El anciano los miró sorprendido.

—¿Una posada? ¿Con mis piñatas?

—Sí —respondió Sofi—. Queremos que todos vean lo bonitas que son, para que las compren y no tenga que cerrar su taller.

Don Chucho sintió un nudo en la garganta. Durante años había pensado que nadie valoraba su trabajo, pero estos niños estaban dispuestos a luchar por él.

—Está bien, chamacos. Haré las mejores piñatas que hayan visto.

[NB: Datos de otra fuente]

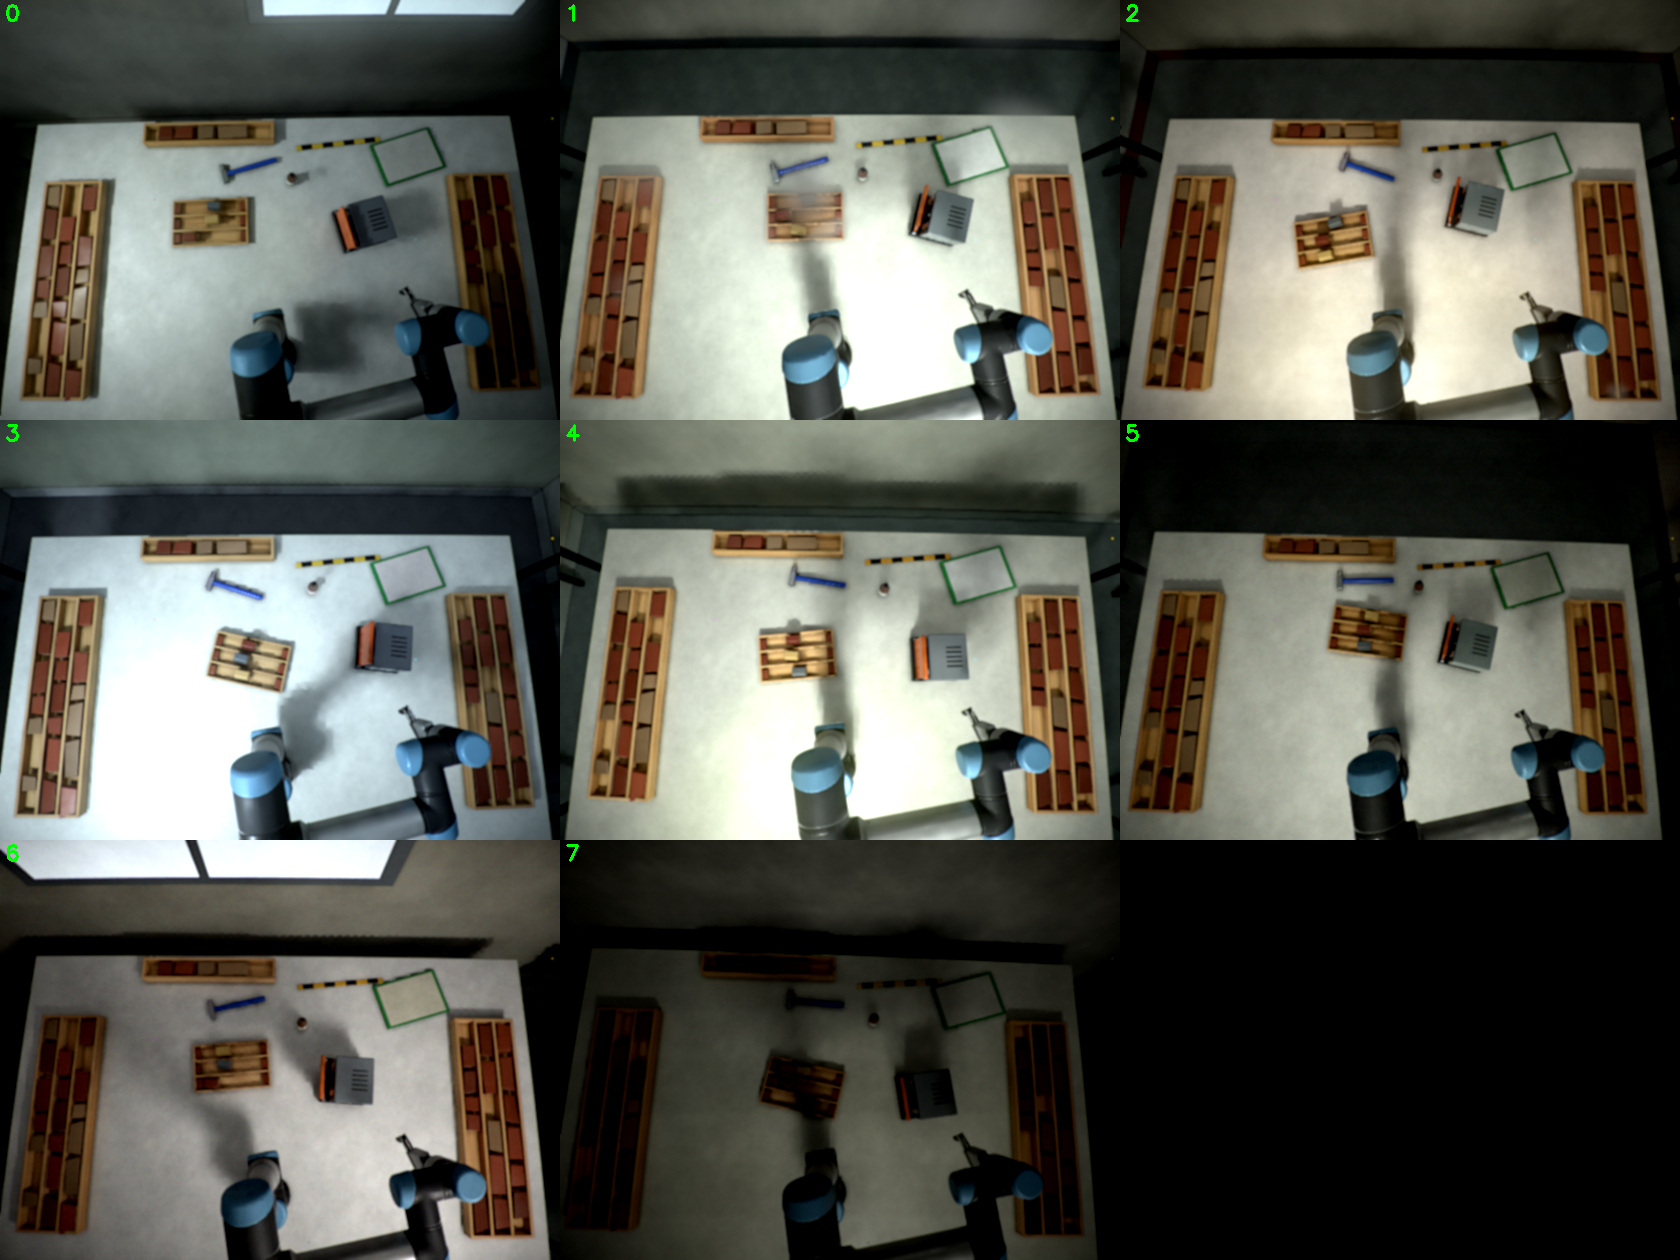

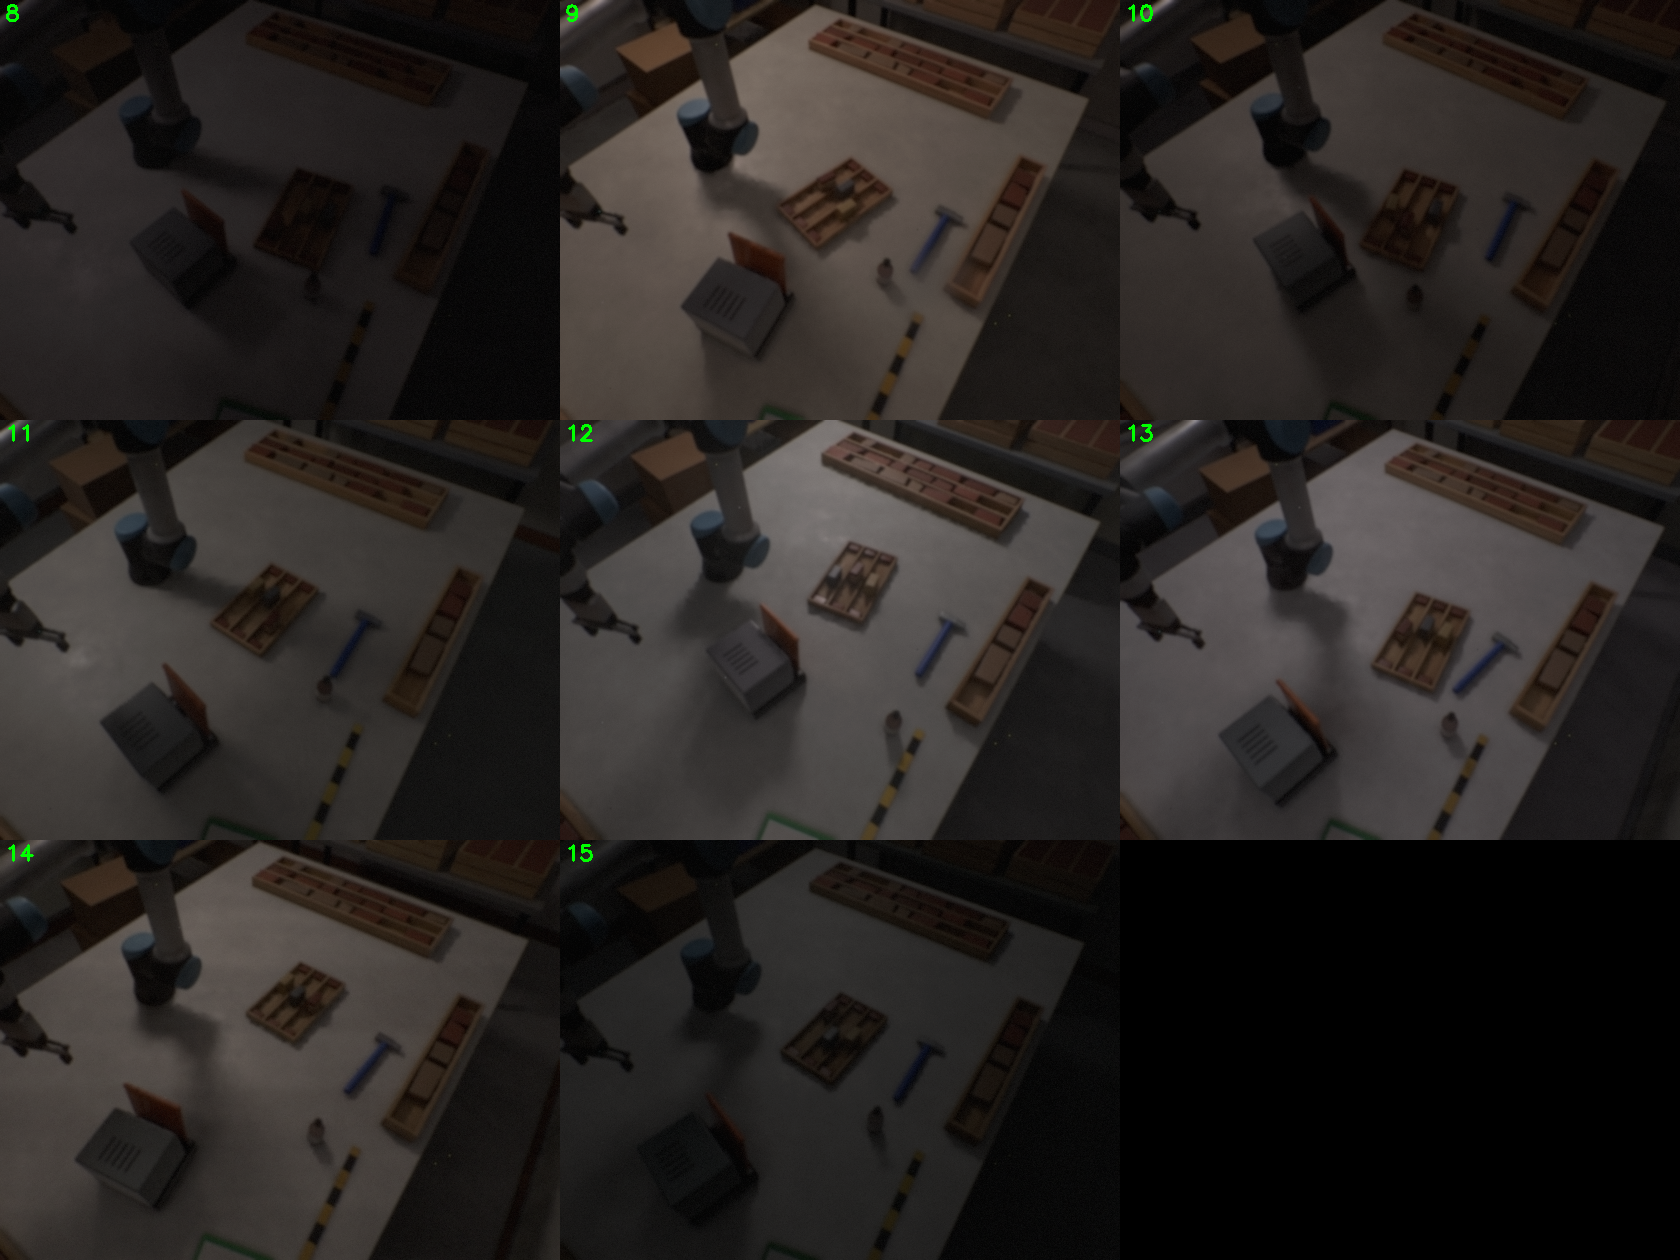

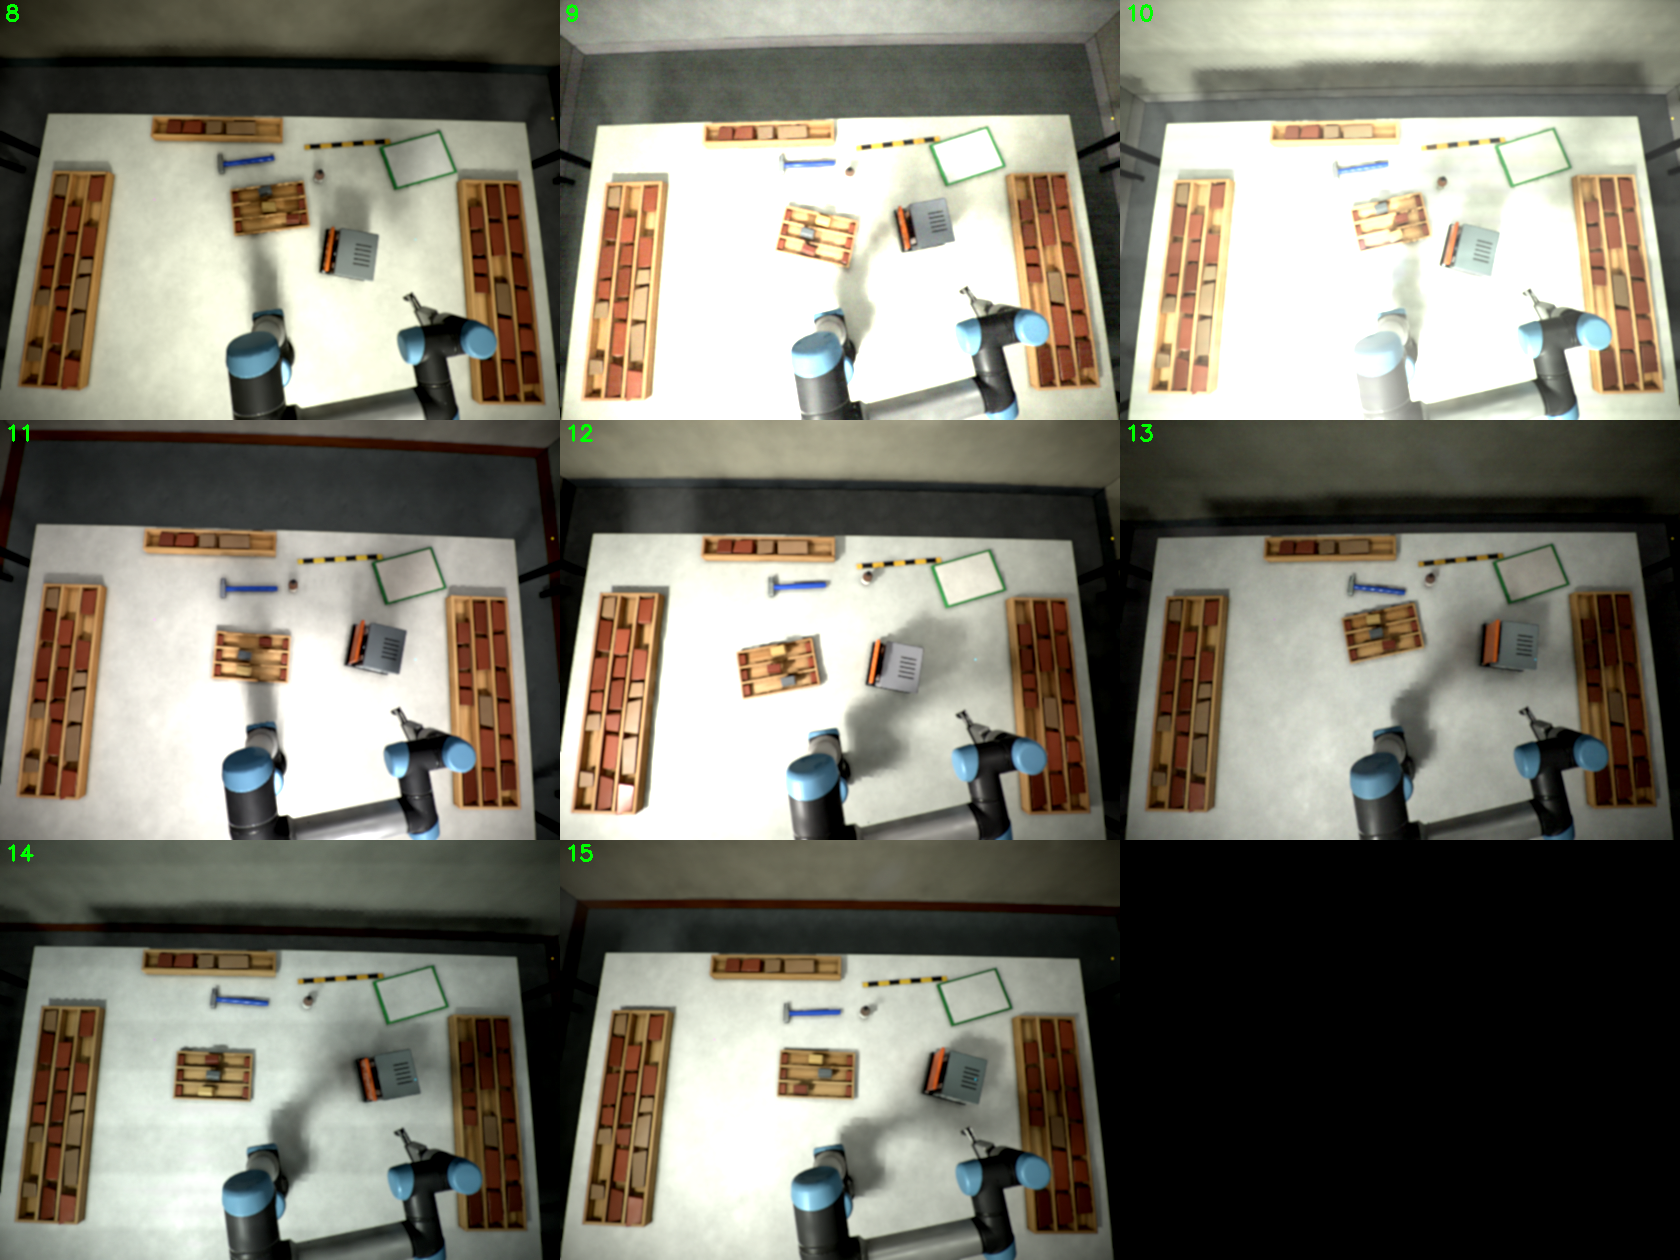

Los días siguientes, el taller de Don Chucho estuvo más vivo que nunca. Los niños ayudaban a recortar papel, pegar picos y decorar las estrellas. Don Chucho les enseñó cómo hacer engrudo y cómo manejar el papel de china sin romperlo.

Cuando llegó el 16 de diciembre, todo estaba listo. Las calles del barrio estaban adornadas con luces y faroles, y los vecinos se reunieron frente al taller de Don Chucho.

—¡Empieza la posada! —gritó Emiliano, emocionado.

Los niños caminaron con velas, cantando los versos tradicionales de «En el nombre del cielo». Don Chucho, vestido con su mejor guayabera, miraba la escena con los ojos llenos de lágrimas.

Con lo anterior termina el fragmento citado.